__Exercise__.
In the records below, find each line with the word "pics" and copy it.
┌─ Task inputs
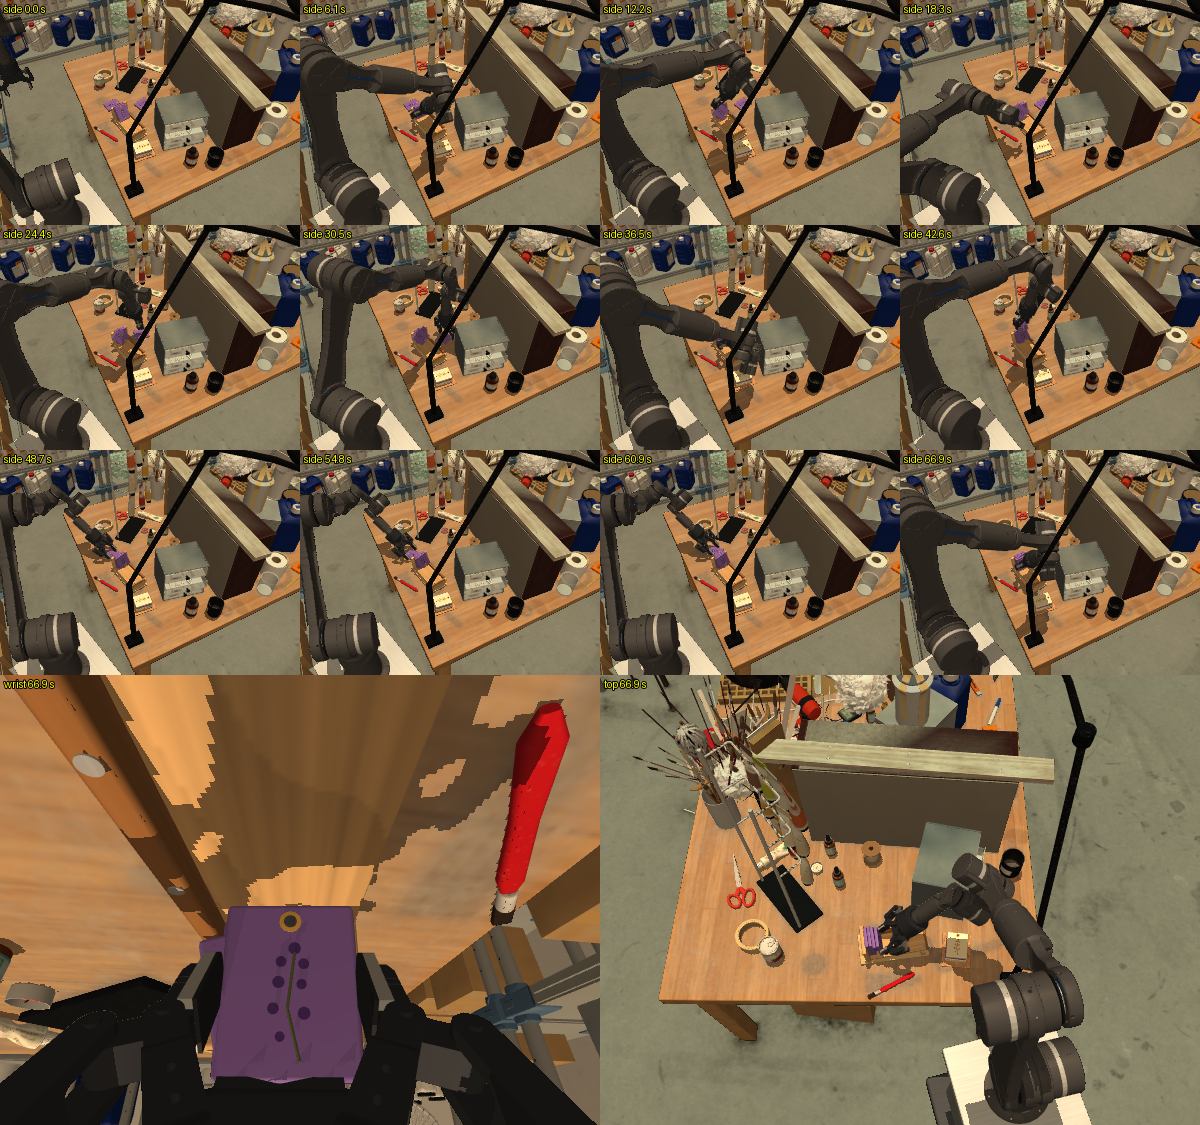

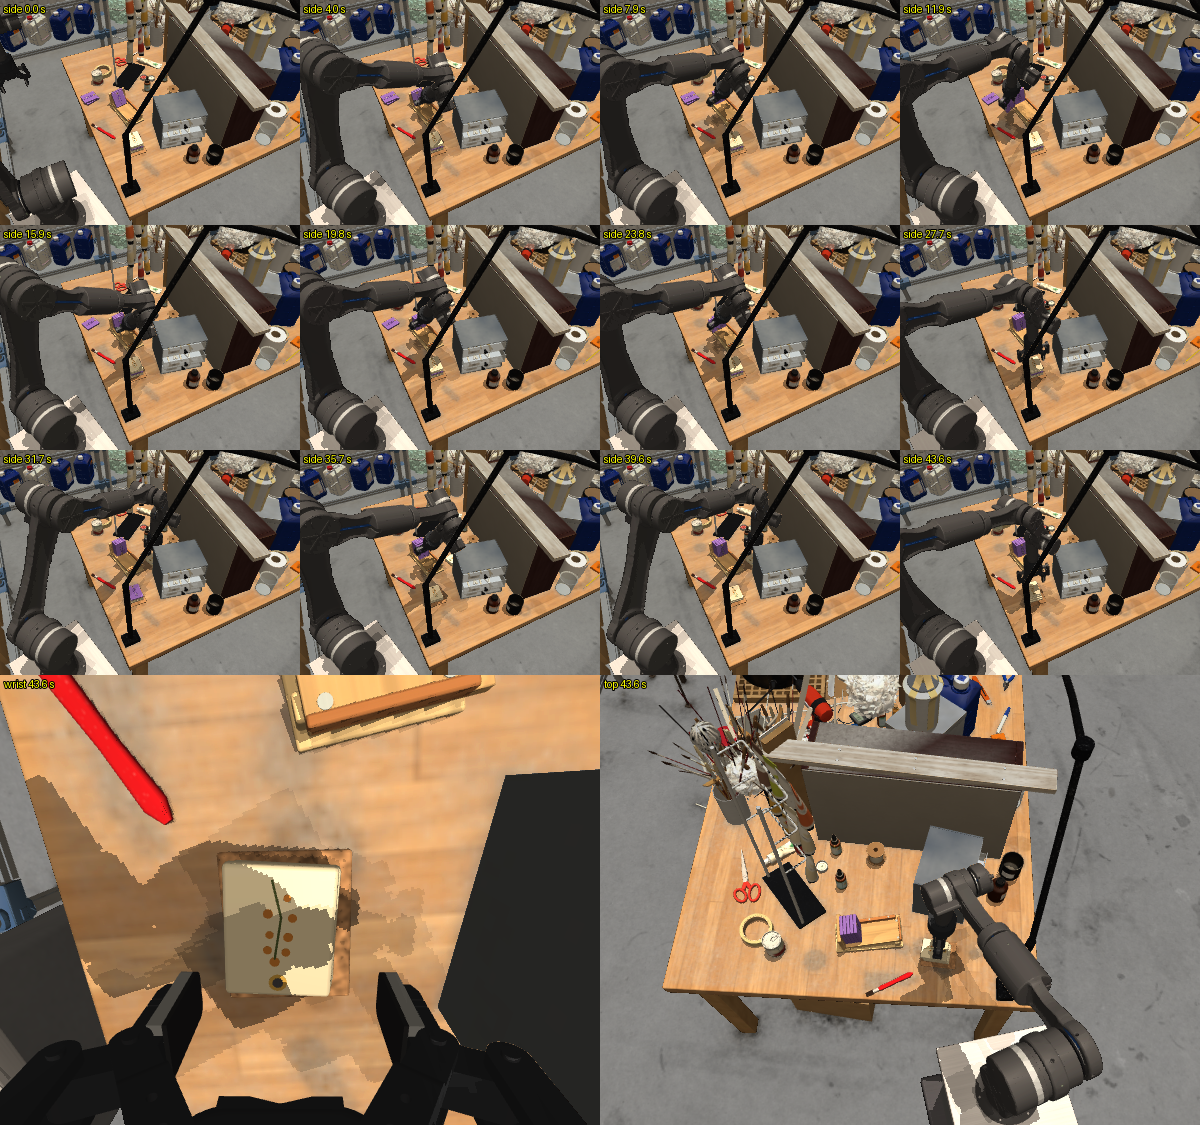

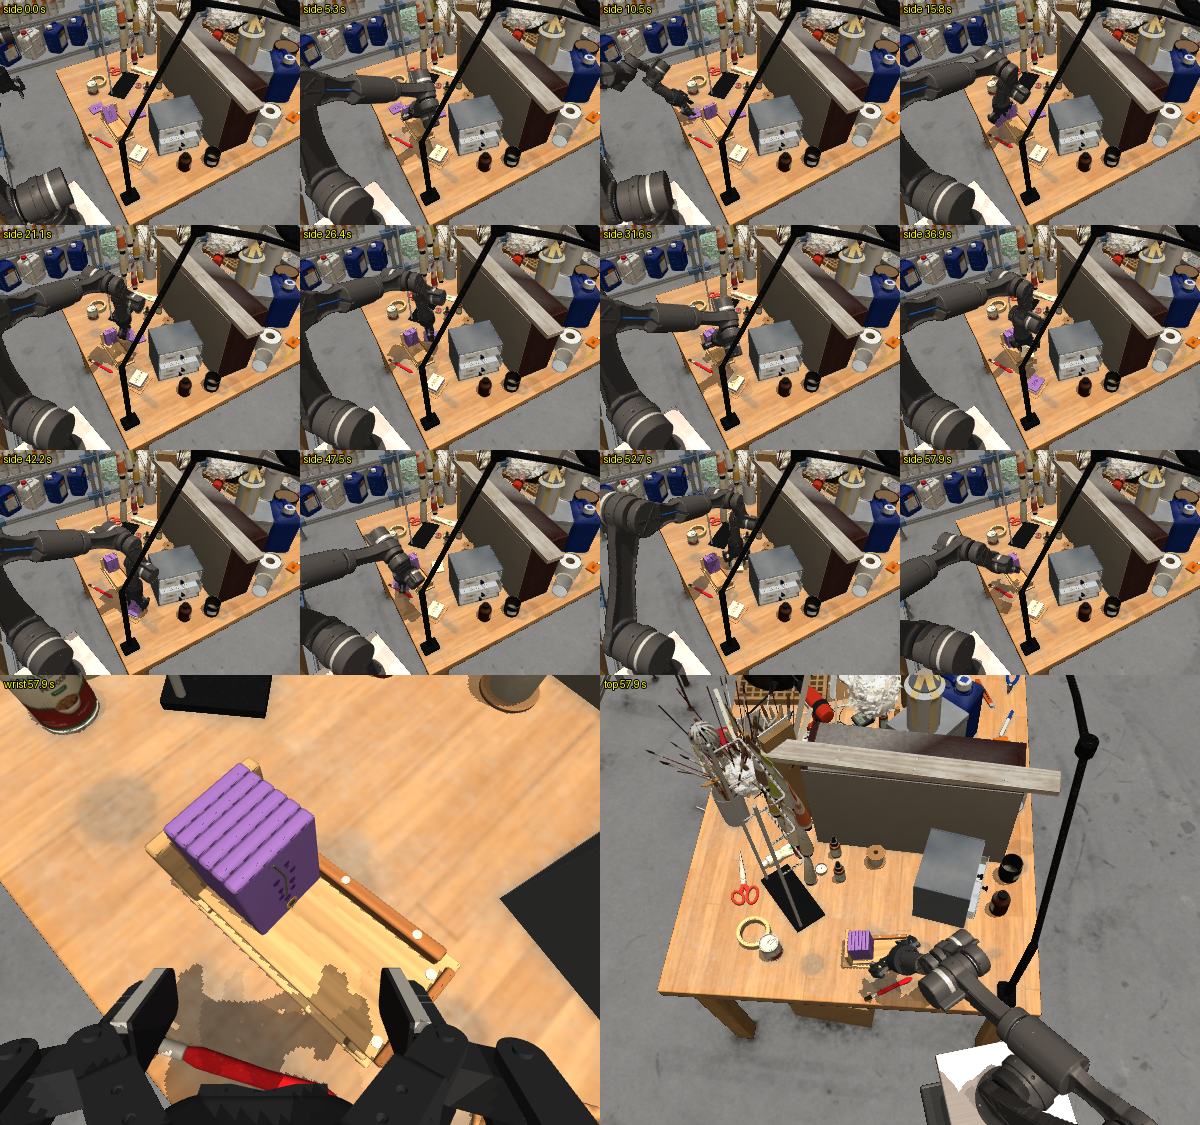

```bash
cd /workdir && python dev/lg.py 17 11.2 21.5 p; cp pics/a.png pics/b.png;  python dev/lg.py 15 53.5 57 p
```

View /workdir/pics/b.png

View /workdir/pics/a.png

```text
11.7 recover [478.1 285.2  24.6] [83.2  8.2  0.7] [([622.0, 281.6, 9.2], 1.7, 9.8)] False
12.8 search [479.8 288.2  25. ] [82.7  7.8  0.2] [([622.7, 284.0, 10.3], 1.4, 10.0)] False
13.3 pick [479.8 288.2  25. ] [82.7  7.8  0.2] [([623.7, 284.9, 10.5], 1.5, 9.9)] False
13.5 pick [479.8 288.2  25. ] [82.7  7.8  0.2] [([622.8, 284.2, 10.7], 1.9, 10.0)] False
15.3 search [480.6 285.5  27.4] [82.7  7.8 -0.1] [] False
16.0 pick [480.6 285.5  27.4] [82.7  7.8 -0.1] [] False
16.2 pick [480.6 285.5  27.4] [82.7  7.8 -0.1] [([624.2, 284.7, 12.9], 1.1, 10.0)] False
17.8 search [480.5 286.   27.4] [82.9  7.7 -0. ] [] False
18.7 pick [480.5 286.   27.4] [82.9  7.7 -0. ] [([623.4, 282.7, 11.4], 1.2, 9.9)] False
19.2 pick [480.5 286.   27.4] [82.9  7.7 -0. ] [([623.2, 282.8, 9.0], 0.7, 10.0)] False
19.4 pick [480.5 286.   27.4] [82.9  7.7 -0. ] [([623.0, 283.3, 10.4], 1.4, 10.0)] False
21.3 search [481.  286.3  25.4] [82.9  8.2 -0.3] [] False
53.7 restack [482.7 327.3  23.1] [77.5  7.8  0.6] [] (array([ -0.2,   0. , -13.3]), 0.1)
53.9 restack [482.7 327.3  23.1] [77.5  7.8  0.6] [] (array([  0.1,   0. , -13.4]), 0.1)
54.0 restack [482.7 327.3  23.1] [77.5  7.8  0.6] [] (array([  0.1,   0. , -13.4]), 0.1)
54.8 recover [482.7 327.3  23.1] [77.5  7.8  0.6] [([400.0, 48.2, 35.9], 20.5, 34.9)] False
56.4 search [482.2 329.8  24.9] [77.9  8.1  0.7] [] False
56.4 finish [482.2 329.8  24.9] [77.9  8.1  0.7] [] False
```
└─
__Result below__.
cd /workdir && python dev/lg.py 17 11.2 21.5 p; cp pics/a.png pics/b.png;  python dev/lg.py 15 53.5 57 p
View /workdir/pics/b.png
View /workdir/pics/a.png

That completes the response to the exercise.